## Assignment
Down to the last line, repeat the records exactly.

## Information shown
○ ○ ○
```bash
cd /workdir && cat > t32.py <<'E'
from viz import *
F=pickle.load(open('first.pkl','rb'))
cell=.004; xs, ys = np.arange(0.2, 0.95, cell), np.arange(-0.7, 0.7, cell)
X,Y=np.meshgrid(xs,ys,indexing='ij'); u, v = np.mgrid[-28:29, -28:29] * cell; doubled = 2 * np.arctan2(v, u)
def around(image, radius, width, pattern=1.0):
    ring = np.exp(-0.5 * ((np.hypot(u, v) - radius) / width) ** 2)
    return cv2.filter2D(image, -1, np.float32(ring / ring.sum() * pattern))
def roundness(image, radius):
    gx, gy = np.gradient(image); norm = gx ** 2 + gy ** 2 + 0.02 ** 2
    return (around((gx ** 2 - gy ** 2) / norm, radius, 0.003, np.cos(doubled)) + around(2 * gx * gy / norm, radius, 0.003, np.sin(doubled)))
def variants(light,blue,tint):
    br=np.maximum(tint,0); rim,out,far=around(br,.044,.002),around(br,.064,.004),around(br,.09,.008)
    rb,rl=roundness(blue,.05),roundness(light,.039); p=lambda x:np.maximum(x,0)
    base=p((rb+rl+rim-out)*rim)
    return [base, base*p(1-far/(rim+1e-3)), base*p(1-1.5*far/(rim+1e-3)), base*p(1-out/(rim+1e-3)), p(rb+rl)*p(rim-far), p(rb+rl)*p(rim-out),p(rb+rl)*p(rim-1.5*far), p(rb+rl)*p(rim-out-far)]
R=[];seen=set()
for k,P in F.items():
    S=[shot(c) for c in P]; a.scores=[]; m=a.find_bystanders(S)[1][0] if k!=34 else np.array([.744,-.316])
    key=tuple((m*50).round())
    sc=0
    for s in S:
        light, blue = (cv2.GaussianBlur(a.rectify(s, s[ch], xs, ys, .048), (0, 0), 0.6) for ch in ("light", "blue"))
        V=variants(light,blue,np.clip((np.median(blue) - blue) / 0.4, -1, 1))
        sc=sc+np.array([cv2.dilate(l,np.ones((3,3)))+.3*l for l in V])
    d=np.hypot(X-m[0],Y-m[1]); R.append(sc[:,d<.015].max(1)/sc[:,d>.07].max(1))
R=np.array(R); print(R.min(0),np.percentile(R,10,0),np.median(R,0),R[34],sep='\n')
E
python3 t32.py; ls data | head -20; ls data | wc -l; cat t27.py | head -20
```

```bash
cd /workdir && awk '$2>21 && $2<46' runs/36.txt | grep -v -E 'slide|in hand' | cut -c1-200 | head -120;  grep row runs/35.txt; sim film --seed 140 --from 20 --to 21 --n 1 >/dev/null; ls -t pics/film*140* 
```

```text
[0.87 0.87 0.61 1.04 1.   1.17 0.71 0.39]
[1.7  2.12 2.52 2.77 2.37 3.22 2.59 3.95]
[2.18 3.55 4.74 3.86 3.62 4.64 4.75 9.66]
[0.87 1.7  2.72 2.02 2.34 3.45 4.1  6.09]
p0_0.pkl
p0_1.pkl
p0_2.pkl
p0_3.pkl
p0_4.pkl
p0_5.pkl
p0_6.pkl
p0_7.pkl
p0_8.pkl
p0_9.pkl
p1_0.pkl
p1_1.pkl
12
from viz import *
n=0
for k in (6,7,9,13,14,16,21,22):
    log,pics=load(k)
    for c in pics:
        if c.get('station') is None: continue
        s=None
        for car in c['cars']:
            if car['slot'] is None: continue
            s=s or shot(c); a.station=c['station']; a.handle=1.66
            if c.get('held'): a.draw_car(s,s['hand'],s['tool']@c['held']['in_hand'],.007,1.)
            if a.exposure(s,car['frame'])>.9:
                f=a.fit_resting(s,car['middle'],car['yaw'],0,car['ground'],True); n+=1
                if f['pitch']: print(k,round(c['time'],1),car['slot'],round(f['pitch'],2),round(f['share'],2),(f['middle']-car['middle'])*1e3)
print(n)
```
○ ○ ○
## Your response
```bash
cd /workdir && cat > t32.py <<'E'
from viz import *
F=pickle.load(open('first.pkl','rb'))
cell=.004; xs, ys = np.arange(0.2, 0.95, cell), np.arange(-0.7, 0.7, cell)
X,Y=np.meshgrid(xs,ys,indexing='ij'); u, v = np.mgrid[-28:29, -28:29] * cell; doubled = 2 * np.arctan2(v, u)
def around(image, radius, width, pattern=1.0):
    ring = np.exp(-0.5 * ((np.hypot(u, v) - radius) / width) ** 2)
    return cv2.filter2D(image, -1, np.float32(ring / ring.sum() * pattern))
def roundness(image, radius):
    gx, gy = np.gradient(image); norm = gx ** 2 + gy ** 2 + 0.02 ** 2
    return (around((gx ** 2 - gy ** 2) / norm, radius, 0.003, np.cos(doubled)) + around(2 * gx * gy / norm, radius, 0.003, np.sin(doubled)))
def variants(light,blue,tint):
    br=np.maximum(tint,0); rim,out,far=around(br,.044,.002),around(br,.064,.004),around(br,.09,.008)
    rb,rl=roundness(blue,.05),roundness(light,.039); p=lambda x:np.maximum(x,0)
    base=p((rb+rl+rim-out)*rim)
    return [base, base*p(1-far/(rim+1e-3)), base*p(1-1.5*far/(rim+1e-3)), base*p(1-out/(rim+1e-3)), p(rb+rl)*p(rim-far), p(rb+rl)*p(rim-out),p(rb+rl)*p(rim-1.5*far), p(rb+rl)*p(rim-out-far)]
R=[];seen=set()
for k,P in F.items():
    S=[shot(c) for c in P]; a.scores=[]; m=a.find_bystanders(S)[1][0] if k!=34 else np.array([.744,-.316])
    key=tuple((m*50).round())
    sc=0
    for s in S:
        light, blue = (cv2.GaussianBlur(a.rectify(s, s[ch], xs, ys, .048), (0, 0), 0.6) for ch in ("light", "blue"))
        V=variants(light,blue,np.clip((np.median(blue) - blue) / 0.4, -1, 1))
        sc=sc+np.array([cv2.dilate(l,np.ones((3,3)))+.3*l for l in V])
    d=np.hypot(X-m[0],Y-m[1]); R.append(sc[:,d<.015].max(1)/sc[:,d>.07].max(1))
R=np.array(R); print(R.min(0),np.percentile(R,10,0),np.median(R,0),R[34],sep='\n')
E
python3 t32.py; ls data | head -20; ls data | wc -l; cat t27.py | head -20
```

```bash
cd /workdir && awk '$2>21 && $2<46' runs/36.txt | grep -v -E 'slide|in hand' | cut -c1-200 | head -120;  grep row runs/35.txt; sim film --seed 140 --from 20 --to 21 --n 1 >/dev/null; ls -t pics/film*140* 
```

```text
[0.87 0.87 0.61 1.04 1.   1.17 0.71 0.39]
[1.7  2.12 2.52 2.77 2.37 3.22 2.59 3.95]
[2.18 3.55 4.74 3.86 3.62 4.64 4.75 9.66]
[0.87 1.7  2.72 2.02 2.34 3.45 4.1  6.09]
p0_0.pkl
p0_1.pkl
p0_2.pkl
p0_3.pkl
p0_4.pkl
p0_5.pkl
p0_6.pkl
p0_7.pkl
p0_8.pkl
p0_9.pkl
p1_0.pkl
p1_1.pkl
12
from viz import *
n=0
for k in (6,7,9,13,14,16,21,22):
    log,pics=load(k)
    for c in pics:
        if c.get('station') is None: continue
        s=None
        for car in c['cars']:
            if car['slot'] is None: continue
            s=s or shot(c); a.station=c['station']; a.handle=1.66
            if c.get('held'): a.draw_car(s,s['hand'],s['tool']@c['held']['in_hand'],.007,1.)
            if a.exposure(s,car['frame'])>.9:
                f=a.fit_resting(s,car['middle'],car['yaw'],0,car['ground'],True); n+=1
                if f['pitch']: print(k,round(c['time'],1),car['slot'],round(f['pitch'],2),round(f['share'],2),(f['middle']-car['middle'])*1e3)
print(n)
```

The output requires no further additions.